Вокруг загоготали. Те, кто не услыхал, об чем речь, или не понял, друг у друга переспрашивали. Вспышки хохота с некоторым промедлением раздавались то тут, то там.

Влас продолжал молчать и смотрел в никуда пустым взором. Ему снова посветили в лицо в факелом, он даже не моргнул. Сквозь толщу болотной воды ему снова все виделось нечетко, смутно, качались какие-то тени, накрывало мороками.

— Ладно, ты, Сорока, тогда говори, — поменял свое решение Прозор. — Выступай вперед.

Ох, как страшно было сделать ей этот шаг из-за мужниной спины, из-за родного порога на ночной мороз. Страшно, а пришлось-таки выйти, встретиться лицом к лицу со злой толпой, посмотреть в глаза княжьим людям. И еще Авоська маленький, как на беду, клещом в ногу вцепился — не оторвешь.

Так и шагнула с малым под свет злых факелов. Пыталась юбками дитя прикрыть от чужих взглядов. Да, не убережешь, когда уж со всех сторон обступили.

— А где та ведьма, что зло колдовство приворотное творит и в свистульки прячет? Неждана, что ли? Так ее кличут? — еще строже спросил Прозор.

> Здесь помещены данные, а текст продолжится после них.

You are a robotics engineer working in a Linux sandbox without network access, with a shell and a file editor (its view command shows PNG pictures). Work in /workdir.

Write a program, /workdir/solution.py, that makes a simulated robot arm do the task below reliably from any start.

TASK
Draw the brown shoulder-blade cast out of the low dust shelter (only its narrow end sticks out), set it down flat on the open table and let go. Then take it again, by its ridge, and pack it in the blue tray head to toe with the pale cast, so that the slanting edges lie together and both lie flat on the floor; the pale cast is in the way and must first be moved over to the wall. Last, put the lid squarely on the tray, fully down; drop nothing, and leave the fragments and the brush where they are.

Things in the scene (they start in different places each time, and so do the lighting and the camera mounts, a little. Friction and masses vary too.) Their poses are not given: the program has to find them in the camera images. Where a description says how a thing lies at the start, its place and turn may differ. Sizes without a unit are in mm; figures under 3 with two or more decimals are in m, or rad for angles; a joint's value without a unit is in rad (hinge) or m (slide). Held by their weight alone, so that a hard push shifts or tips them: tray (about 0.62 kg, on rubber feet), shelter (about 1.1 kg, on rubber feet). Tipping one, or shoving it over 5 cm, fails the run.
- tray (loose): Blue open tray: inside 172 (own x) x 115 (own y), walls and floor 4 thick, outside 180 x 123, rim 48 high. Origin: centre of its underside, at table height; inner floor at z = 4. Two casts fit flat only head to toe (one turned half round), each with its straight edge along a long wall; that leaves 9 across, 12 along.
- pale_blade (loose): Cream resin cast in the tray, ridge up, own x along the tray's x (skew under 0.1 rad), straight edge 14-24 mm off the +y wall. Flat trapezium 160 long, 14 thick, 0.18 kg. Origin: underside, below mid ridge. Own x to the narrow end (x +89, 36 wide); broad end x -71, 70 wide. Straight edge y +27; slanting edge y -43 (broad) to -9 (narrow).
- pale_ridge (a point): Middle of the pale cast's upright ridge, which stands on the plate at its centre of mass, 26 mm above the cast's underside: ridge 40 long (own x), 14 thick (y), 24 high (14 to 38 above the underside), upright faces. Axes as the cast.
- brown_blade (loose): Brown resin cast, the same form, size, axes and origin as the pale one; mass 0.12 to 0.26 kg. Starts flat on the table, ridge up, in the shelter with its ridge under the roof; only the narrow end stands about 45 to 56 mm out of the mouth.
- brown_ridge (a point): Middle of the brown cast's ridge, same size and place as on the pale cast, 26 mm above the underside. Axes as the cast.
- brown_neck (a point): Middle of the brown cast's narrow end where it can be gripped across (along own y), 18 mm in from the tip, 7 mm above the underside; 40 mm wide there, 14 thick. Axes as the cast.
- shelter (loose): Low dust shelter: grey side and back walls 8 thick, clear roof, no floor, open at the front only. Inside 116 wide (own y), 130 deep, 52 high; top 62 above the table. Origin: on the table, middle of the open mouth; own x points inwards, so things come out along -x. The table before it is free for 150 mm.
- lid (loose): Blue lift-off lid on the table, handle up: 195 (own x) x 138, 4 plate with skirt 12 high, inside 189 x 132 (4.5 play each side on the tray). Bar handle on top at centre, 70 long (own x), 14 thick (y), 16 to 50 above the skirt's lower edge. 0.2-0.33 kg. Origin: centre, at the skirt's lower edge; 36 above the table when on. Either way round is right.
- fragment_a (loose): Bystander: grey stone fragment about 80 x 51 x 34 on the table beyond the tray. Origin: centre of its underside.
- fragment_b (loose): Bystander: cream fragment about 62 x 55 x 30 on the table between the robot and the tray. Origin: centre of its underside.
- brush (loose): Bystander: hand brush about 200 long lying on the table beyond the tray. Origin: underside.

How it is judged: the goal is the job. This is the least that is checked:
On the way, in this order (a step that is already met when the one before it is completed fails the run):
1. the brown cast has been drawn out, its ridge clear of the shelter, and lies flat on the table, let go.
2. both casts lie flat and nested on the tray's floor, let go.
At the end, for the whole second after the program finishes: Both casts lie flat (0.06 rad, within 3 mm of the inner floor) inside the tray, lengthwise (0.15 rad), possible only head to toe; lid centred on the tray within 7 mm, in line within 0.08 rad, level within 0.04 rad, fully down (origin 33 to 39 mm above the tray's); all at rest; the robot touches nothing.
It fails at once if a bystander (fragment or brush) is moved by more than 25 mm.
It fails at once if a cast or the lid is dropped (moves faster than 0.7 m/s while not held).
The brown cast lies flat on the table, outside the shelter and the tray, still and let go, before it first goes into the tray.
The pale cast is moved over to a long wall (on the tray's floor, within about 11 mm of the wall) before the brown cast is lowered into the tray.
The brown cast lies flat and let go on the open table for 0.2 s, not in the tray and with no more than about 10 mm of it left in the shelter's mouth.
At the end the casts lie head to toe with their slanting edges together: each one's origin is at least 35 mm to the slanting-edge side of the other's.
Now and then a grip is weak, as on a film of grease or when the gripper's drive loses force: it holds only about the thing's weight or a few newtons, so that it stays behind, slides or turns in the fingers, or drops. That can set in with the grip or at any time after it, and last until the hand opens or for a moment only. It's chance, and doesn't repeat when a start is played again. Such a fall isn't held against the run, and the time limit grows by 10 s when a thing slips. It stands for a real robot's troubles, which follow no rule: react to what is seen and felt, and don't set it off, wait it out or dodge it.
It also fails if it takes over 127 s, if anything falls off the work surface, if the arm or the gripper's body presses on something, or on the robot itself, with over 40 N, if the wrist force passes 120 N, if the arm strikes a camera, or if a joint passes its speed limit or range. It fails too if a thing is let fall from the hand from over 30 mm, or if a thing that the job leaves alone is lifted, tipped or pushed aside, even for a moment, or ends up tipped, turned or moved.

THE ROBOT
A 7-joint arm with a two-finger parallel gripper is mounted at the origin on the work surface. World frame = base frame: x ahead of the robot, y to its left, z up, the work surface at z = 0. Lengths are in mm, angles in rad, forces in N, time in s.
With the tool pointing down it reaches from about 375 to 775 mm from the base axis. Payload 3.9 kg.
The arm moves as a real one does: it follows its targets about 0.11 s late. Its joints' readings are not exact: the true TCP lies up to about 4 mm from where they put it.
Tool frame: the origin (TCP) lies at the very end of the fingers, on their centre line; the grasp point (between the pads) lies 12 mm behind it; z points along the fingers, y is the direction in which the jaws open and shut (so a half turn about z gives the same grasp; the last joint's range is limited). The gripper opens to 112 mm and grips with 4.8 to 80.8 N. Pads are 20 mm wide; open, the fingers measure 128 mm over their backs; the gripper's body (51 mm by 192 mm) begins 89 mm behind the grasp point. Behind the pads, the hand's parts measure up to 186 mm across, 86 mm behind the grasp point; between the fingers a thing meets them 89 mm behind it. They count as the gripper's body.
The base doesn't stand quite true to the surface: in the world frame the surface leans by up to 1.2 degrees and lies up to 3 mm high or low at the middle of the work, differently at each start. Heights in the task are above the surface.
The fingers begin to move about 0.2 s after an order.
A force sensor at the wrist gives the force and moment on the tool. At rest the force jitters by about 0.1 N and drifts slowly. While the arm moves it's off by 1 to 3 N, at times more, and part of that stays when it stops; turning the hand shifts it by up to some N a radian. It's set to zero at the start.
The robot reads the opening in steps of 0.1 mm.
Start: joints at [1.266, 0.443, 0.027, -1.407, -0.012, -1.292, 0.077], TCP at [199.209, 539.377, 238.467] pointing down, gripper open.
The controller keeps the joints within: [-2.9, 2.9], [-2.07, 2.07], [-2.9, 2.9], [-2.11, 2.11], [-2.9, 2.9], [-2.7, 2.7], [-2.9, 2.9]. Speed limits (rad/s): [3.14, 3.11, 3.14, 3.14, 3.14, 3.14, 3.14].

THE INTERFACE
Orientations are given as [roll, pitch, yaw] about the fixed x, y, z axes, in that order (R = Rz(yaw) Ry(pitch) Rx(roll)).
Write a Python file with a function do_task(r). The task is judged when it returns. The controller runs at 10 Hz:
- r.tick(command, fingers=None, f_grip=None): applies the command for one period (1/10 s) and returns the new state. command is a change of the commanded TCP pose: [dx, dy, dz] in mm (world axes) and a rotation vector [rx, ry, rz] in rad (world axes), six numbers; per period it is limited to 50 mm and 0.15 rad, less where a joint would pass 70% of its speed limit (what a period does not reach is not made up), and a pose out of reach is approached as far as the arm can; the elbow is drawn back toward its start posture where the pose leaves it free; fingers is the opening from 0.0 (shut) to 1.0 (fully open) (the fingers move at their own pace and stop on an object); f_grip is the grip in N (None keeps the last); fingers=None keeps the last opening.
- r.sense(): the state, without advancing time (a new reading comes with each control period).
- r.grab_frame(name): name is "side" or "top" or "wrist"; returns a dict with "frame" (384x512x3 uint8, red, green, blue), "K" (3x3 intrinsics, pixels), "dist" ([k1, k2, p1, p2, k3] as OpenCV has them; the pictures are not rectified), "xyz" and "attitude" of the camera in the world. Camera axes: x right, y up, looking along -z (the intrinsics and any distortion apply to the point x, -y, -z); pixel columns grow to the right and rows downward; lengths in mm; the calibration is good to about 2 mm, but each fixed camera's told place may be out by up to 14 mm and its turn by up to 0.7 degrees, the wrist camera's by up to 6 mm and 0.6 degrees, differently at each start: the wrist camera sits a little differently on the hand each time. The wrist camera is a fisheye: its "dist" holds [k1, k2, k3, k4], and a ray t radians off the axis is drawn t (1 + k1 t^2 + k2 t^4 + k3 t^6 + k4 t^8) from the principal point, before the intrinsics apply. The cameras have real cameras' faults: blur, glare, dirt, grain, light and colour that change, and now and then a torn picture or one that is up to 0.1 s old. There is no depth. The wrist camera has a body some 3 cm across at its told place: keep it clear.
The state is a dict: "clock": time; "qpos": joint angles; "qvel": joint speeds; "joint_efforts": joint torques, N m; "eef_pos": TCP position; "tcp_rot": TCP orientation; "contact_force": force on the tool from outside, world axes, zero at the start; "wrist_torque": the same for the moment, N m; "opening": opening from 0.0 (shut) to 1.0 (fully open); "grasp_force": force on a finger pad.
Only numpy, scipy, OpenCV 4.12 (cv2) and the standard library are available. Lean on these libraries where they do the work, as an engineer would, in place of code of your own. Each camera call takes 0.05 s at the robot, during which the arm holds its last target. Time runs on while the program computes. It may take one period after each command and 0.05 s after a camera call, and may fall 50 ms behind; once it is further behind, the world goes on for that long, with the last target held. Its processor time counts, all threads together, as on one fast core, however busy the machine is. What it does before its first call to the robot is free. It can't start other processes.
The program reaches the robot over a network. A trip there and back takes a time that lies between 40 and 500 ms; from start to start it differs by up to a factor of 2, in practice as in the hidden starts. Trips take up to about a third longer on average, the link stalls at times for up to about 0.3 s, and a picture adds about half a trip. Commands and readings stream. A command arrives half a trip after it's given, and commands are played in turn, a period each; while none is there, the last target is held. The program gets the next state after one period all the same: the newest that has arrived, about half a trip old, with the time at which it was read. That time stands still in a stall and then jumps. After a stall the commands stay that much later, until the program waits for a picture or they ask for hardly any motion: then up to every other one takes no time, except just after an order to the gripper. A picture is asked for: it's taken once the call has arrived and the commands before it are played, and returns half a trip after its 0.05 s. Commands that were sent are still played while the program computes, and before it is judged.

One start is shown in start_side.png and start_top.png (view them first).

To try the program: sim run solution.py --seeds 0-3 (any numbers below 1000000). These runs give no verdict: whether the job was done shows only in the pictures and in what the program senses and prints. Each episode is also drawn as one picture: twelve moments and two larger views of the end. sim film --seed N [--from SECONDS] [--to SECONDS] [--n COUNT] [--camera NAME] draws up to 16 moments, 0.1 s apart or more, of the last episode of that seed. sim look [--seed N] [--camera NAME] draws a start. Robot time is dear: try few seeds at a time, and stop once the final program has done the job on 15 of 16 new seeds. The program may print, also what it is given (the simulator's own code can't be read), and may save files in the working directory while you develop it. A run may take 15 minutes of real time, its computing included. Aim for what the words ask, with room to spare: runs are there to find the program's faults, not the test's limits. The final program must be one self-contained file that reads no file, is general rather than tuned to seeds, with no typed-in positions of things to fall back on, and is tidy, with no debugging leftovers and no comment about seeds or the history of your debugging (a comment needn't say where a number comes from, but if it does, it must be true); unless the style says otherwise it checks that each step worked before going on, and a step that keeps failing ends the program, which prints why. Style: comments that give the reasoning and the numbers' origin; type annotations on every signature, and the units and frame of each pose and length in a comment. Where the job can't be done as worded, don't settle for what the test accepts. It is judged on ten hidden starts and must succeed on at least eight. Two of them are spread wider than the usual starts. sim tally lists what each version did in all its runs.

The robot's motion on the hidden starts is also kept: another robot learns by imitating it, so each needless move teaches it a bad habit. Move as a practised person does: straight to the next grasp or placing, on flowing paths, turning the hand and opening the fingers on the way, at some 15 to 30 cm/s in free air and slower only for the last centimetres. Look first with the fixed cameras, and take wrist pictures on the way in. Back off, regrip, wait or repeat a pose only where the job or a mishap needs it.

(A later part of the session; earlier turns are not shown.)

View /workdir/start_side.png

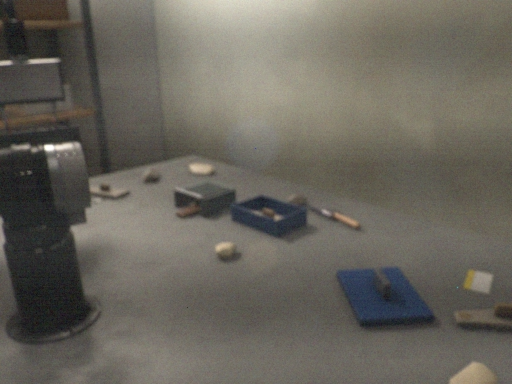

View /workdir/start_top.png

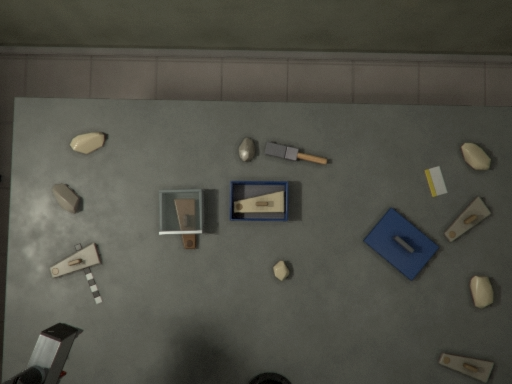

— В подполе я ее заперла, чтоб не убегла, — повинилась Сорока. — Не хотим мы всей семьей за дела ее черные отвечать перед богами всесильными, перед князем, да перед людьми.

И Сорока поклонилась до земли толпе, желая найти поддержку в чужих сердцах.

Кто-то уже готов был посочувствовать матери малых детушек. Какой с бабы спрос, коли чертова девка ей падчеркой вместе с мужем досталась?

— Ты б ее раньше в подполе заперла, када она колдовство свое творила! — выкликнула из саней Досада-тетка Велижи. — Так ведь нет же, — на ярмарку ездили бесовскими свистками торговать, по три белки за них просили!

Толпа снова загудела, заулюлюкала. Толпа осуждала. Любое сочувствие к Сороке враз испарилось, улетело сизым дымком в морозное небо.

— Ну, ведите уже сюда Нежданку, пусть отвечает за дела свои, — строго распорядился Прозор. — Пусть покается перед честным людом, а мы в зенки ее бесстыжие поглядим.

— Ведите ее, — побелевшими губами приказала Сорока старшим сыновьям Власа.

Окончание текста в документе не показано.